Interview: Izak Elyashiv
What are the challenges in connecting isolated areas into national power grids?
IZAK ELYASHIV: The main challenge is the long distances between cities, with the cost of high-tension electrification lines making the provision of electricity to those areas particularly difficult. Most of the time, that price is higher than any other cost related to the construction of these kinds of infrastructure. Between large cities, only small villages and a few people need electricity, so this cost must be lowered.
There are several fundamentals to take into consideration such as the cost of power stations and fuel. The price of fuel has been rising and in some cases, is twice the price of natural gas. One should not forget the cost of transporting electricity, nor the cost of the grid. That kind of infrastructure requires massive investment.
Additionally, taxes and other administrative costs on fuel should be removed so that isolated communities can be reached. Ultimately, it would help private companies to produce electricity at a much cheaper price. For instance, inland transportation of fuel is very costly, as opposed to offshore where you just need to send a ship. Building an efficient interconnecting system within the country is key, and the private sector can help local authorities meet that goal.
Where do you see scope for additional upgrades in Gabon’s electricity sector?
ELYASHIV: As gas is abundant, the price of electricity in the country is reasonable. At around €0.08 per KWh, it is even cheaper than in Europe. Nevertheless, the pipeline network needs to be expanded, as there are only two grids, one in Libreville and one in Port-Gentil. Investments are also needed in places like Mayumba. Transportation lines surrounding the towns and cities also need to be developed.

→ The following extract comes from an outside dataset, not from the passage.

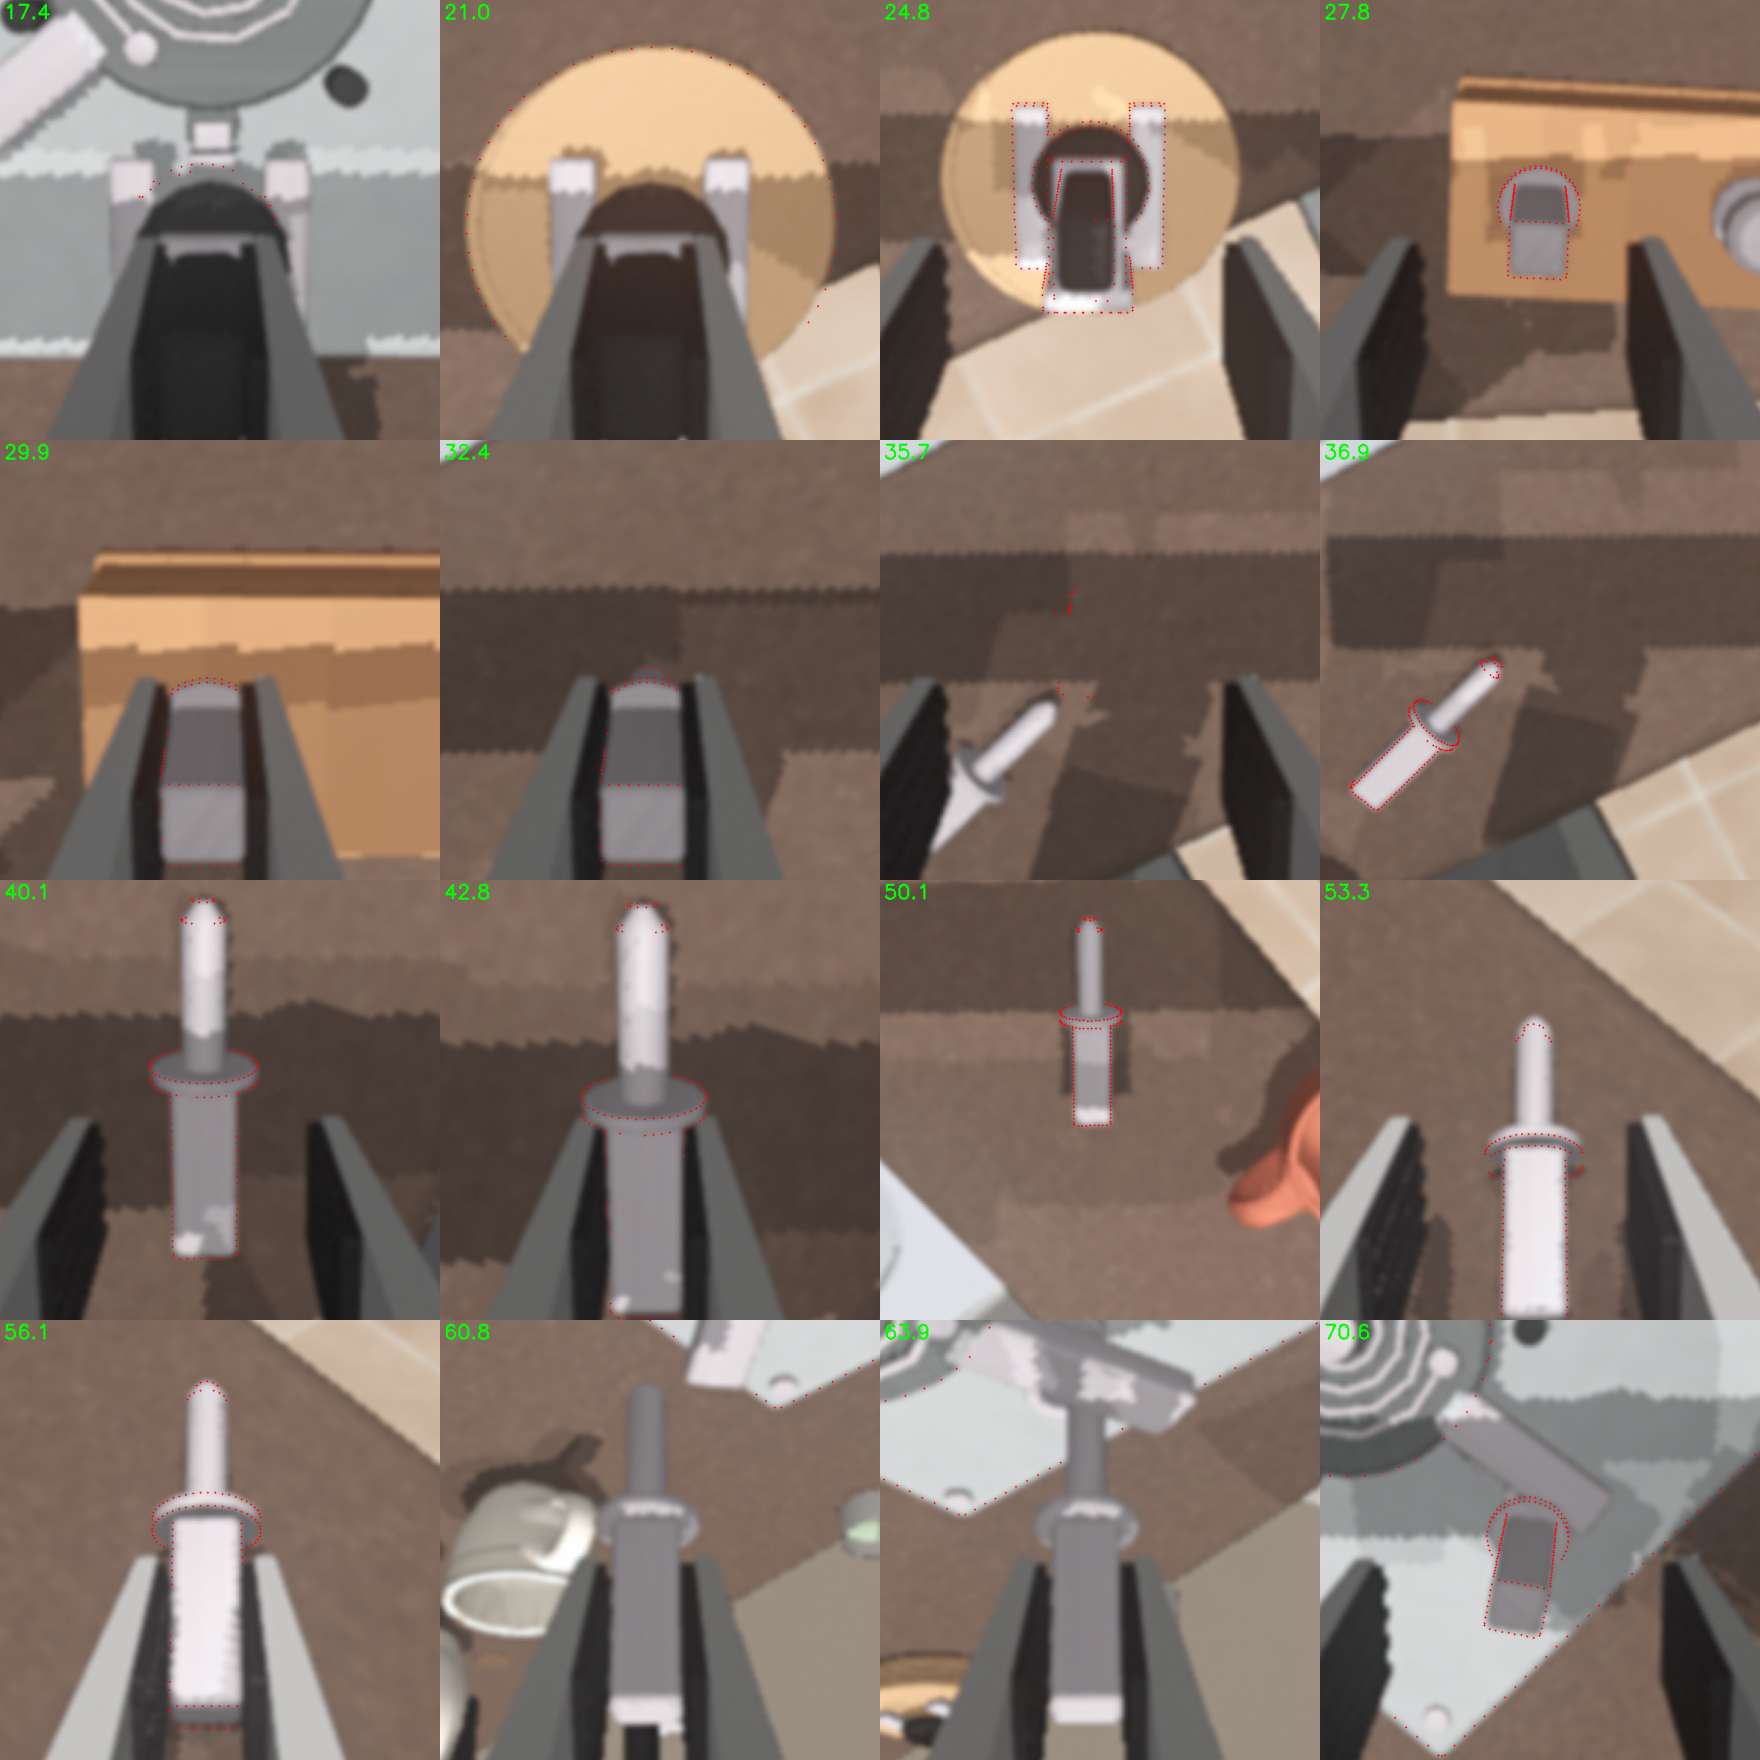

What fuel types can provide sustainable power?
ELYASHIV: Countries like Côte d’Ivoire and Ghana have abundant gas resources, and in that sense, if adequate power stations are built, they could easily double their current electricity production. However, because they do not have any other options, countries like Burkina Faso and Guinea Conakry base their electricity consumption on heavy fuel, and therefore the cost is very high.
The development of hydroelectric power generation represents the best sustainable energy production, as it can generate electricity for many years. While there are large investments in biomass research and development, the continent cannot rely on that alone. Biomass products could, however, be used as an alternative source in smaller cities.
How can public-private partnerships facilitate electrical interconnection in Africa?
ELYASHIV: Ultimately, governments need to go further to open their markets to developers and investors. In some cases, local laws need to be adjusted or a better legal framework implemented, so that investors are attracted to the country. Improving the business environment is a prerequisite. Overall, African countries must implement additional incentives for investors because there are a lot of other places in the world where investors can go. However, great opportunities are found in Africa; the market is huge.
African governments also need to speak to each other in order to sell their energy to neighbouring countries. Firstly, they need to have strong agreements and partnerships in place, so that the costs of electricity can be reduced and help finance infrastructure projects. Unfortunately, most of the time countries that produce and export their energy to other nations often apply high margins. More harmonisation and coherence between countries will be key.
No one can deny that many African countries are dependent on one another, especially for energy matters. Therefore, they need to share their infrastructure and build high-tension lines between countries. Only then can power stations and grids be constructed so as to guarantee an efficient distribution of electricity.